Shavers was a founding member of the Hot 8 Brass Band. He also taught music at L.E. Rabouin Career Magnet High School and created music programs for disadvantaged local youths. He appeared in the 2006 Spike Lee documentary film When the Levees Broke discussing the devastation of his family home in the Lower 9th Ward following Hurricane Katrina.

==Death==
Shavers was fatally shot at around 5:30 p.m. on December 28, 2006. He had been driving his family in a black Chevrolet Malibu in the 2200 block of Dumaine Street. Although critically wounded, he continued driving four blocks up Dumaine before stopping.
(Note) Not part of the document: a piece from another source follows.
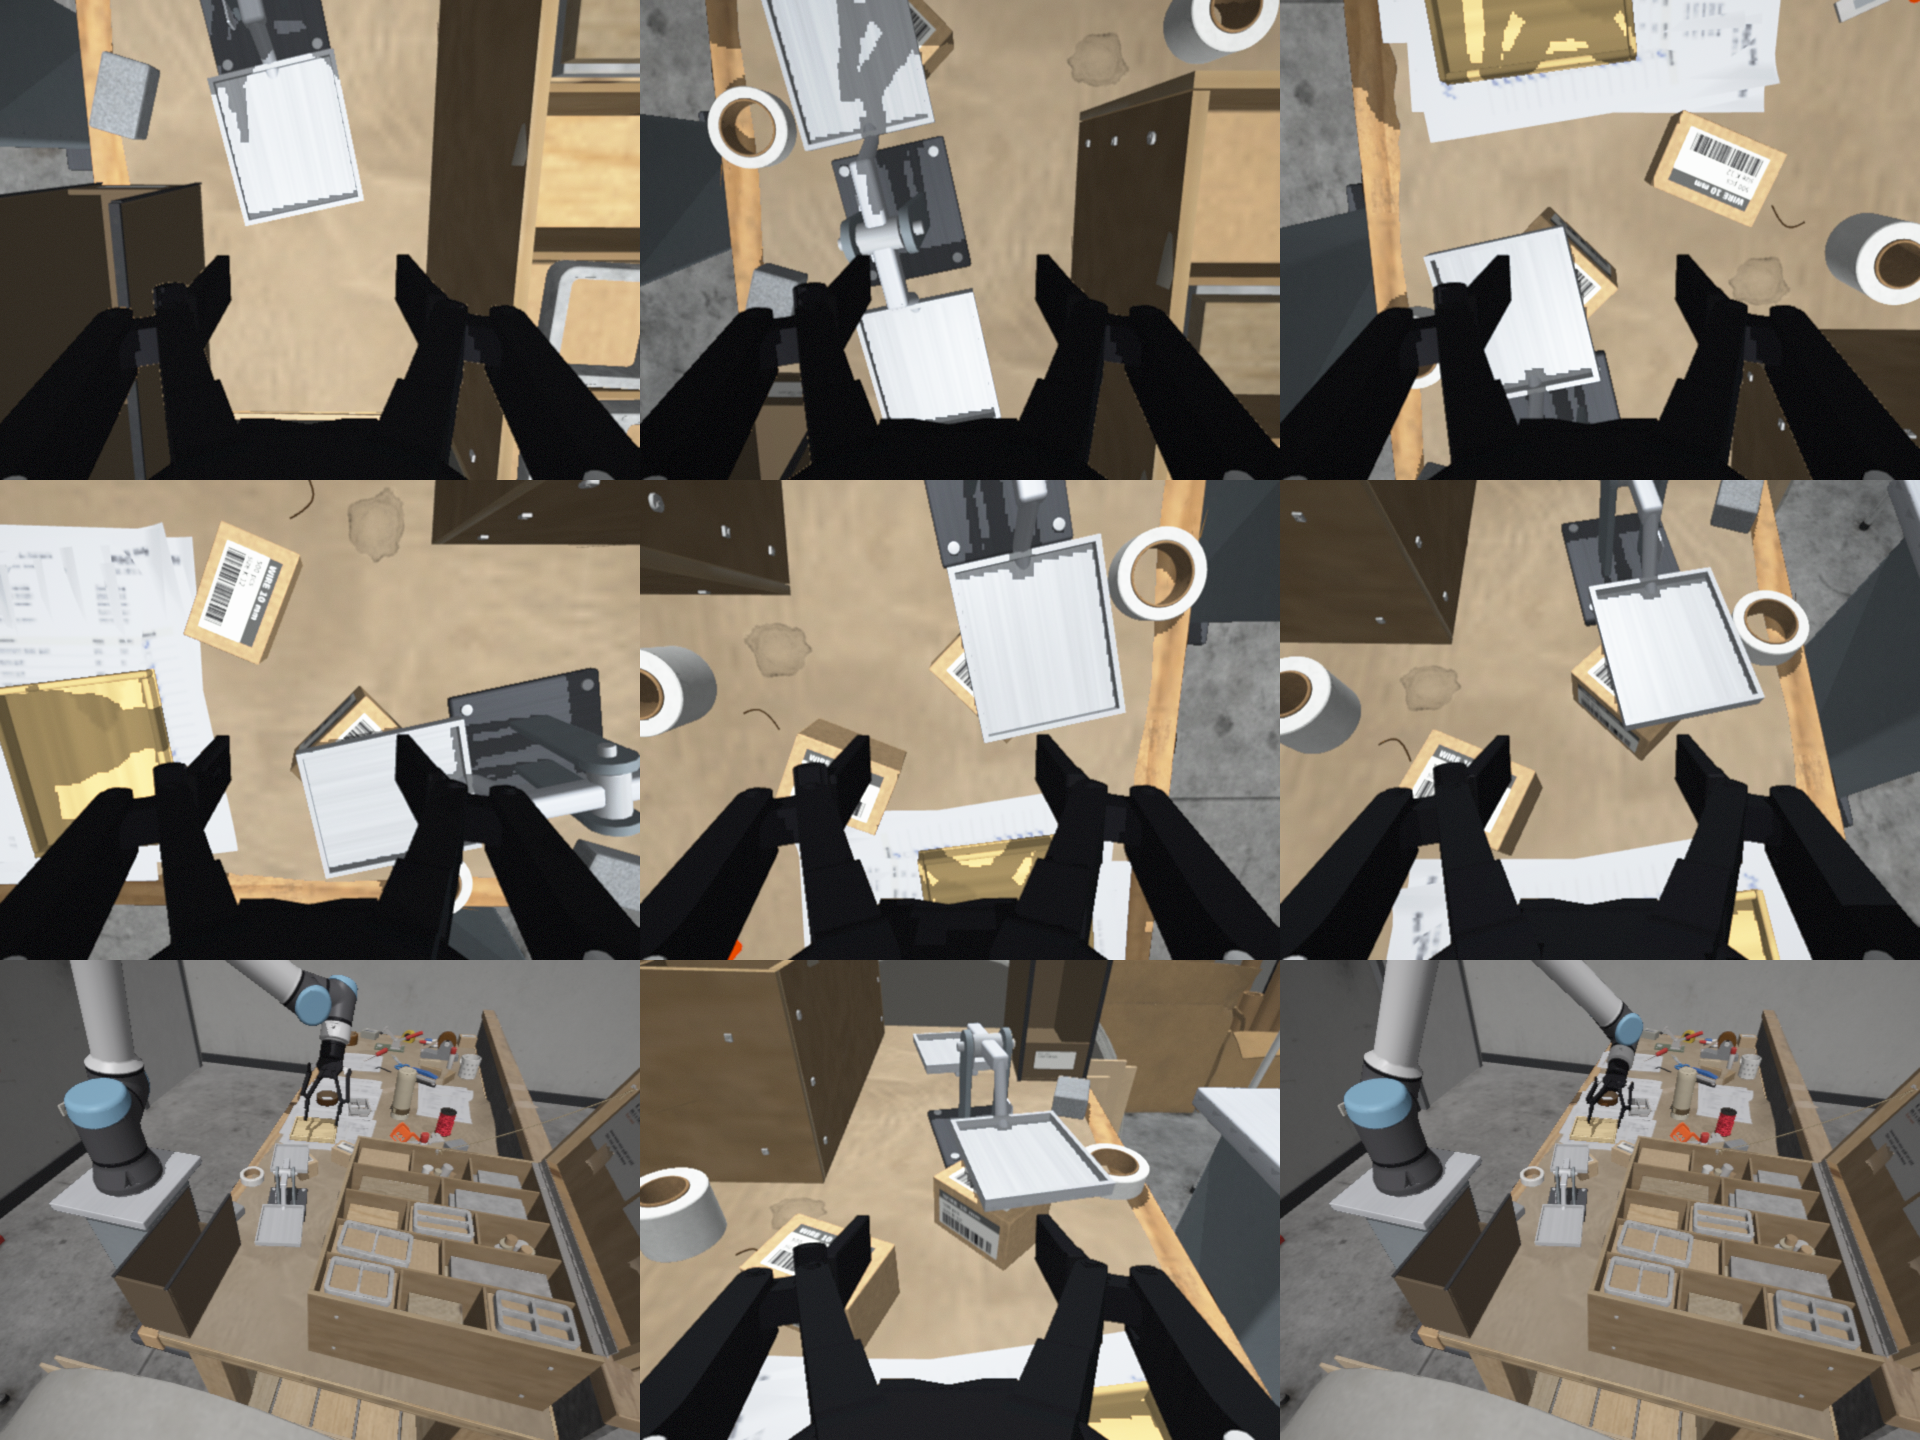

By 6 p.m., Shavers lay motionless on his back in the middle of the street just outside the open driver's side door. Although he was taken to a hospital he died within an hour.

It was later revealed in the Times-Picayune that Shavers was not the intended target. New Orleans Police said the teenager who shot him actually meant to kill Shavers' 15-year-old stepson in a dispute stemming from a neighborhood feud. Shavers' murder, along with a spate of other violent crimes in New Orleans within the same week (including the murder of local filmmaker Helen Hill), sparked a massive protest march on New Orleans City Hall on January 11, 2007.

==In popular culture==
Shavers' murder by a teenager was discussed in Spike Lee's sequel documentary film If God Is Willing and Da Creek Don't Rise (2010), and it was included in the HBO series Treme, in season 2, episodes 4 and 5.